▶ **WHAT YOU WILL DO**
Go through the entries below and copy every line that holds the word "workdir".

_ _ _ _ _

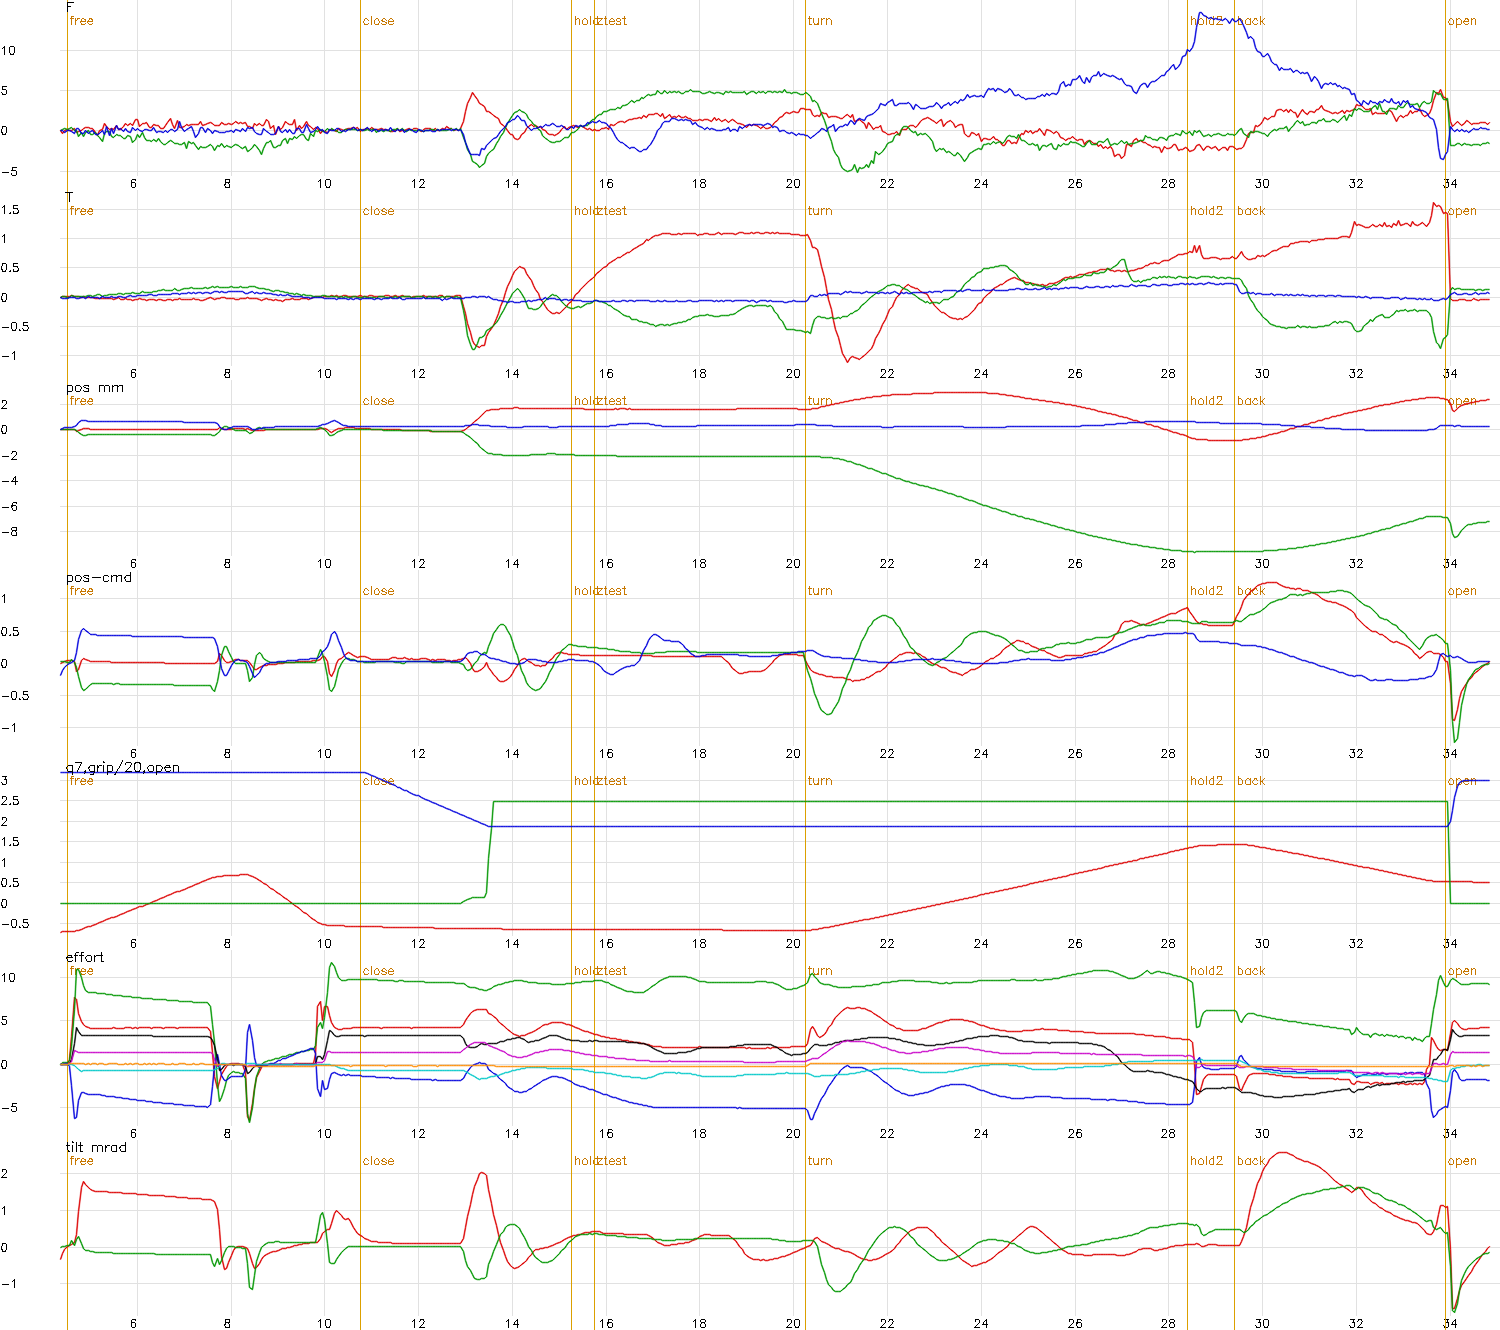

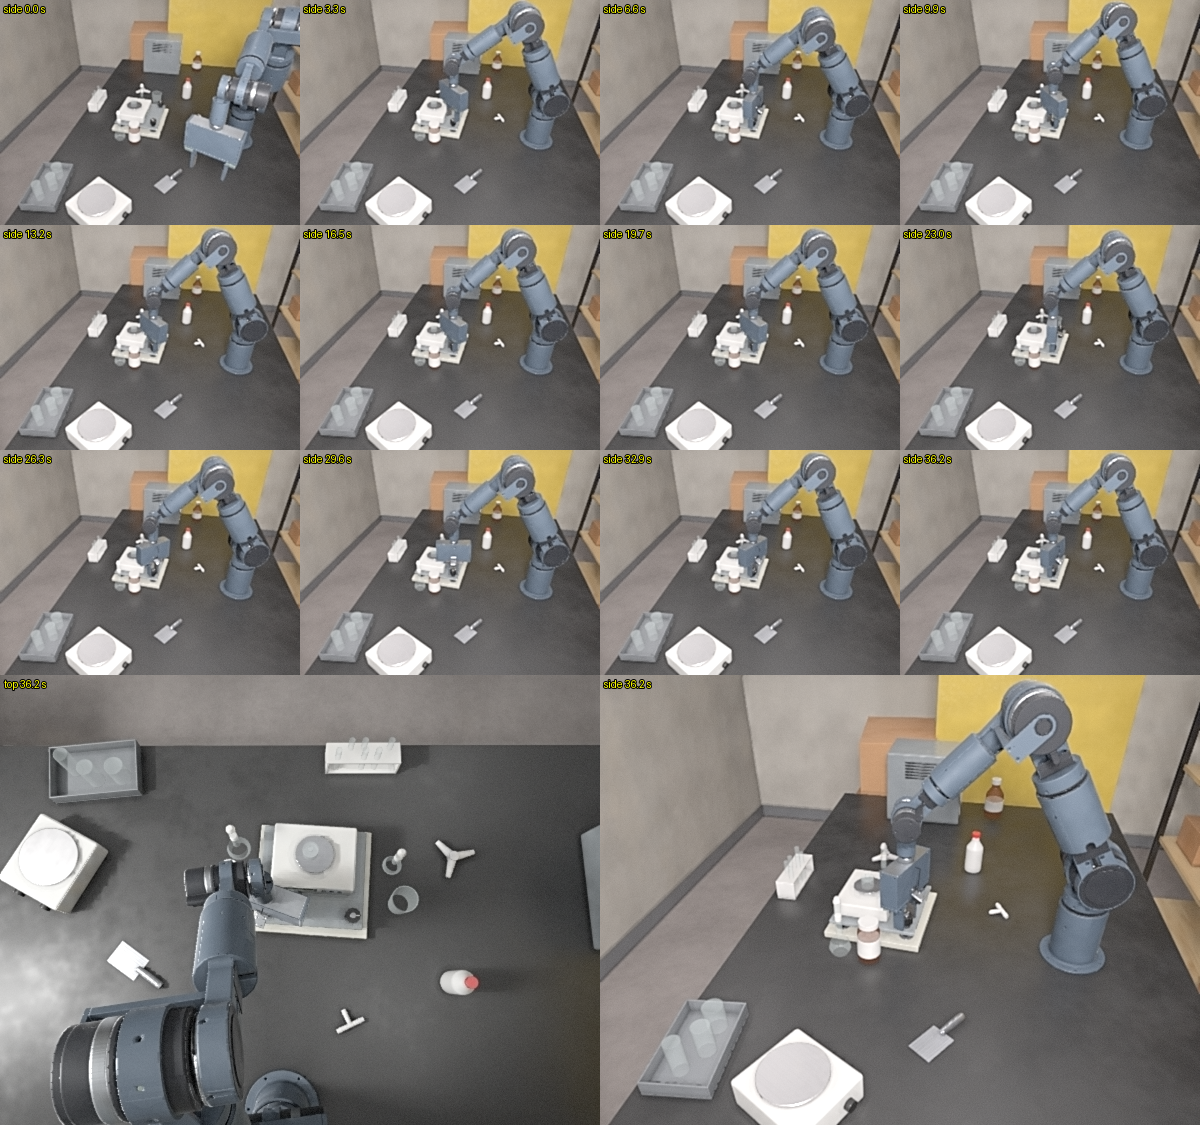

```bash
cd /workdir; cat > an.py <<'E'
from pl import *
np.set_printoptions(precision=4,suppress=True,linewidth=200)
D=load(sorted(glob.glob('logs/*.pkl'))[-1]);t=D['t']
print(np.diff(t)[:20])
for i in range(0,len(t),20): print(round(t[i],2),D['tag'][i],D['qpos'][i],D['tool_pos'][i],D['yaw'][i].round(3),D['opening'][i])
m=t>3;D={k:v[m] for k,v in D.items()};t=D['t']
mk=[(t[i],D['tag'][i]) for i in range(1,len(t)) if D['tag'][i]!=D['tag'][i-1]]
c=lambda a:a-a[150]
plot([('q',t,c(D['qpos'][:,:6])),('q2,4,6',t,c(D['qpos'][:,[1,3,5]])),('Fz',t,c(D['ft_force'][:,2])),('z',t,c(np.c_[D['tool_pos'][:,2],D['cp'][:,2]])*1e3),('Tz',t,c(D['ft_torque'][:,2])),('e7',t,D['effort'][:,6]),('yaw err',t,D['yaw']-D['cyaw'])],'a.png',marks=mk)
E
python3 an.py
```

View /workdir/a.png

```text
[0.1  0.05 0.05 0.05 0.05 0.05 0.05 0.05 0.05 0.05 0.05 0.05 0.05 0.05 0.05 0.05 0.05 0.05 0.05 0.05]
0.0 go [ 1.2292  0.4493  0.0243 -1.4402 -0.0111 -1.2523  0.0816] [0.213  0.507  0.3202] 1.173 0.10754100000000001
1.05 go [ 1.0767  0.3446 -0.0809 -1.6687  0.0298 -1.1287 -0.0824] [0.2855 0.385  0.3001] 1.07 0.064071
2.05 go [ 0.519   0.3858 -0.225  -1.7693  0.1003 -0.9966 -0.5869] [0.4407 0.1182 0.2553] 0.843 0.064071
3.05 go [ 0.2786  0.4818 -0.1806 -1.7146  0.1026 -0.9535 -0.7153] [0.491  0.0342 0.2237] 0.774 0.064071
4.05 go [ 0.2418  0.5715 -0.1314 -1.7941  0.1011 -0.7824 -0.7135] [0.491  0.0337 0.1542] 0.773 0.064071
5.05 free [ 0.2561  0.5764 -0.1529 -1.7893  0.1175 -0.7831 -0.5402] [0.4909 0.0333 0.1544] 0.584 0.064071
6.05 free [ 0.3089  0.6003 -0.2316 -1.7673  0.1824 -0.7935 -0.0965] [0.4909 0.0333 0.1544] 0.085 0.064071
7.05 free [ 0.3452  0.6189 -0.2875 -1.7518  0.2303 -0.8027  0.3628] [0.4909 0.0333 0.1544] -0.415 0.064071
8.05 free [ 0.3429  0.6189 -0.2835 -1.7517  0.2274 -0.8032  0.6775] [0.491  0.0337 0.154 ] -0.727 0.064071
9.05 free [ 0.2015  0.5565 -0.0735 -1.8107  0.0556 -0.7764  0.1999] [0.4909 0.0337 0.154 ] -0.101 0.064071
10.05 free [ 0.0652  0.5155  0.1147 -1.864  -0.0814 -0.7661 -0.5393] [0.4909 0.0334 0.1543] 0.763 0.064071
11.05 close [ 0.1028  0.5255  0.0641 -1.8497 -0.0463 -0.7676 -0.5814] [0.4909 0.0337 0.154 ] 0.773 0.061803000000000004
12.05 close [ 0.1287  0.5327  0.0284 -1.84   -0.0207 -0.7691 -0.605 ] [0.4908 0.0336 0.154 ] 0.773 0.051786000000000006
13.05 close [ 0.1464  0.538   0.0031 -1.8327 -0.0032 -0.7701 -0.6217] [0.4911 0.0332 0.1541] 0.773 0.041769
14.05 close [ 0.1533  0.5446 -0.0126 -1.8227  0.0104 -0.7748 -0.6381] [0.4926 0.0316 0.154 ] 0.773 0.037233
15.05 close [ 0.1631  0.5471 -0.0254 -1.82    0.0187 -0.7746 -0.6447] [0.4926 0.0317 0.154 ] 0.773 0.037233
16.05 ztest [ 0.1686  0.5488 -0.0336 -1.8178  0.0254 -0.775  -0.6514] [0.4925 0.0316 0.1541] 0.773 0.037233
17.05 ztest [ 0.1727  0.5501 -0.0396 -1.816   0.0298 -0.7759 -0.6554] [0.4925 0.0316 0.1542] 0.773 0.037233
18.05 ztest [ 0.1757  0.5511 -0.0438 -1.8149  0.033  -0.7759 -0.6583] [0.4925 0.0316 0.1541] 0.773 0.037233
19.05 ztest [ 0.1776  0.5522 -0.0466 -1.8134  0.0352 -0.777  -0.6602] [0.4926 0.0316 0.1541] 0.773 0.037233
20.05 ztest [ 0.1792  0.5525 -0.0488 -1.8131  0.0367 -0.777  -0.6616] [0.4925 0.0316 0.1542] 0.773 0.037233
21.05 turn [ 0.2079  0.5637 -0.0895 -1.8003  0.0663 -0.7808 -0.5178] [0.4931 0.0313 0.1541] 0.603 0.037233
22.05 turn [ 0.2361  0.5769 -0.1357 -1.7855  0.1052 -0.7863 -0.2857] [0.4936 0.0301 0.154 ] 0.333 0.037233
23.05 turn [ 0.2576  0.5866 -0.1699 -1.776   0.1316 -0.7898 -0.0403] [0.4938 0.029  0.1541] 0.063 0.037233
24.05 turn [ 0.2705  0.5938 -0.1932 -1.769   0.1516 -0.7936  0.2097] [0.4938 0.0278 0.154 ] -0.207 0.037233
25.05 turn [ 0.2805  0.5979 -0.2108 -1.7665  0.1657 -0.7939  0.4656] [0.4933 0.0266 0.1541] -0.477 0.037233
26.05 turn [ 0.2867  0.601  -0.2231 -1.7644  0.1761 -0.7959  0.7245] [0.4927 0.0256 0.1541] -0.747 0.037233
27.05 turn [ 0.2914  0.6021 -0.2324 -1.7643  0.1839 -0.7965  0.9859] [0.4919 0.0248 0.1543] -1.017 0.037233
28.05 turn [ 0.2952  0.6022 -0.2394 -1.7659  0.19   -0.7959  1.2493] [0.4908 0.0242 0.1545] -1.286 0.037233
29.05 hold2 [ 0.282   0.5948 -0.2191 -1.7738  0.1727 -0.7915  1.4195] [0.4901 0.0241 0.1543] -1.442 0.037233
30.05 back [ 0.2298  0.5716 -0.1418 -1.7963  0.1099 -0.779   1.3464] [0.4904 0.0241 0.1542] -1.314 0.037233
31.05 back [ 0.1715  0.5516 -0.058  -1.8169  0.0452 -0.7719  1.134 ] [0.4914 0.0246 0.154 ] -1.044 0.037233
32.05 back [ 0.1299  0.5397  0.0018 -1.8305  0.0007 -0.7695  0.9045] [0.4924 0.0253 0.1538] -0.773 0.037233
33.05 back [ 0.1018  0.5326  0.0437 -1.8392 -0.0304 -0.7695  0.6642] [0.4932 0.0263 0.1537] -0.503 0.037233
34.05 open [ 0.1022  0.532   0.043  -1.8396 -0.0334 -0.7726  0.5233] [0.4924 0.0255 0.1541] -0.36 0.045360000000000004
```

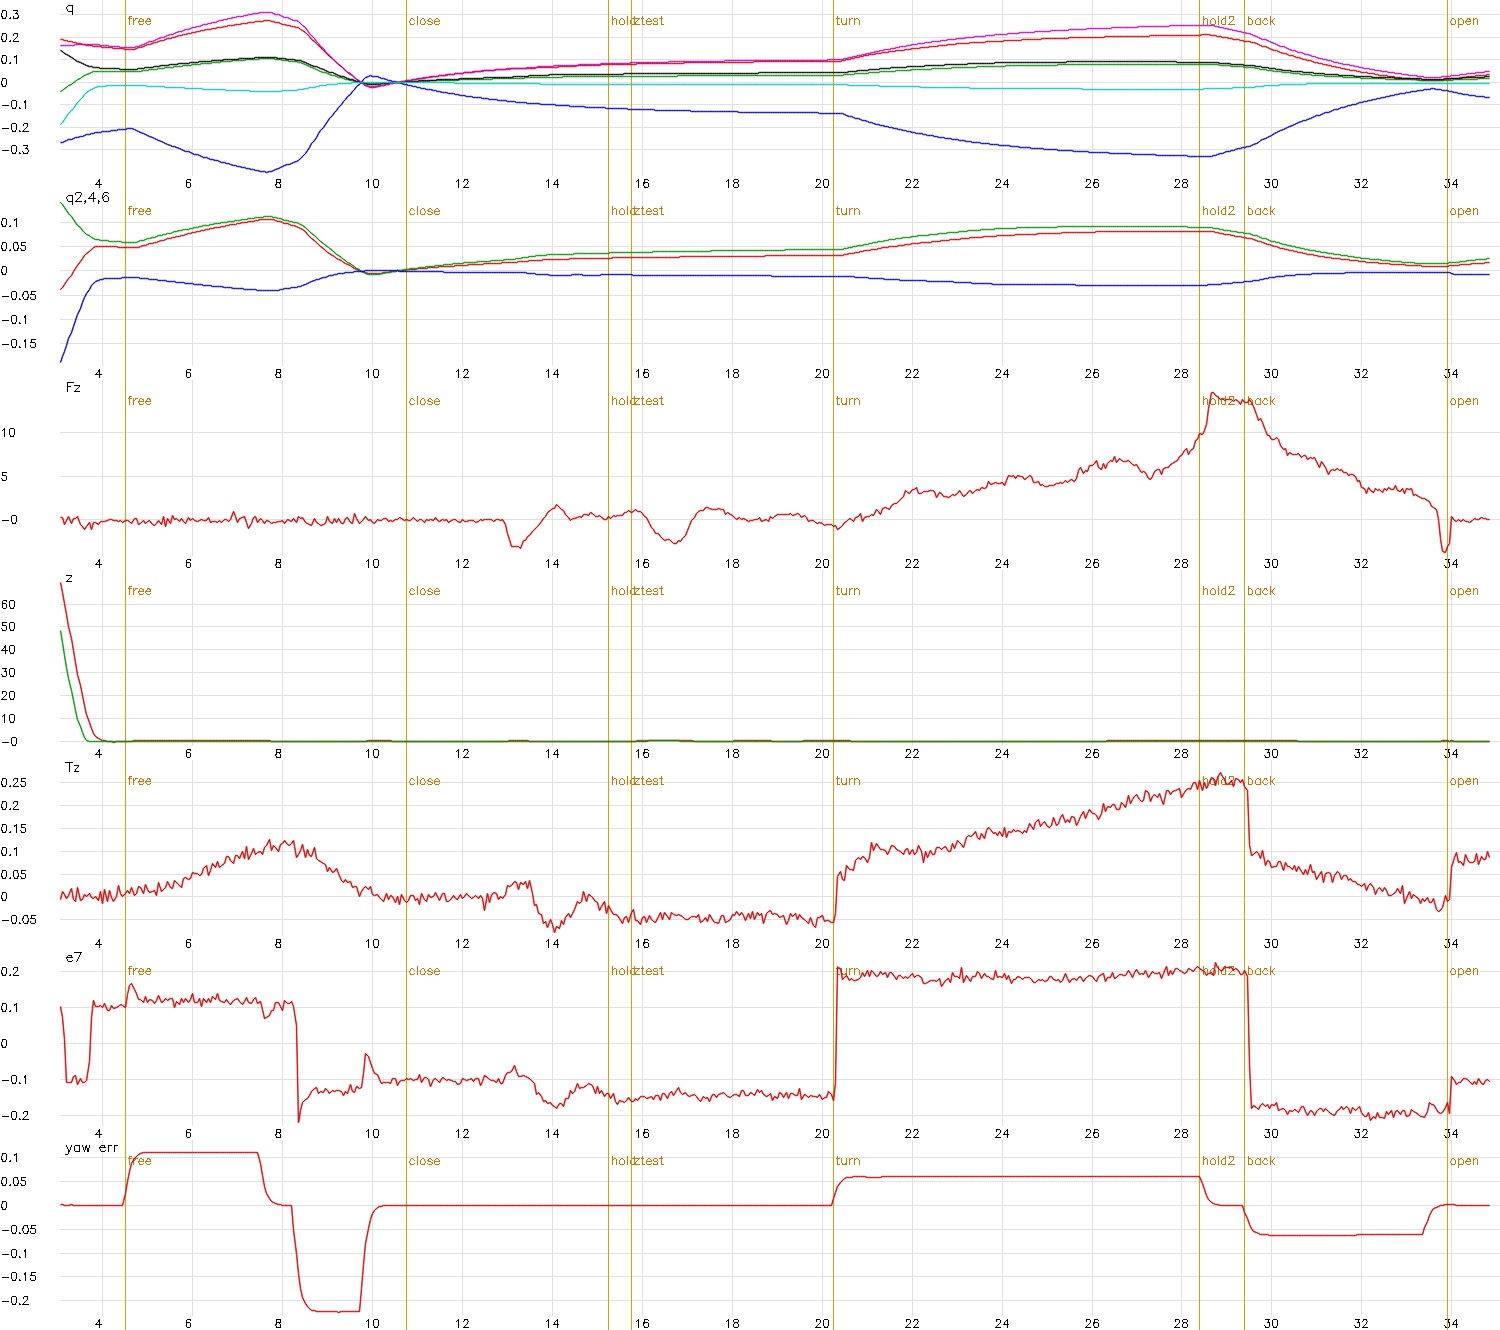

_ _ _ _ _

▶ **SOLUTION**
cd /workdir; cat > an.py <<'E'
View /workdir/a.png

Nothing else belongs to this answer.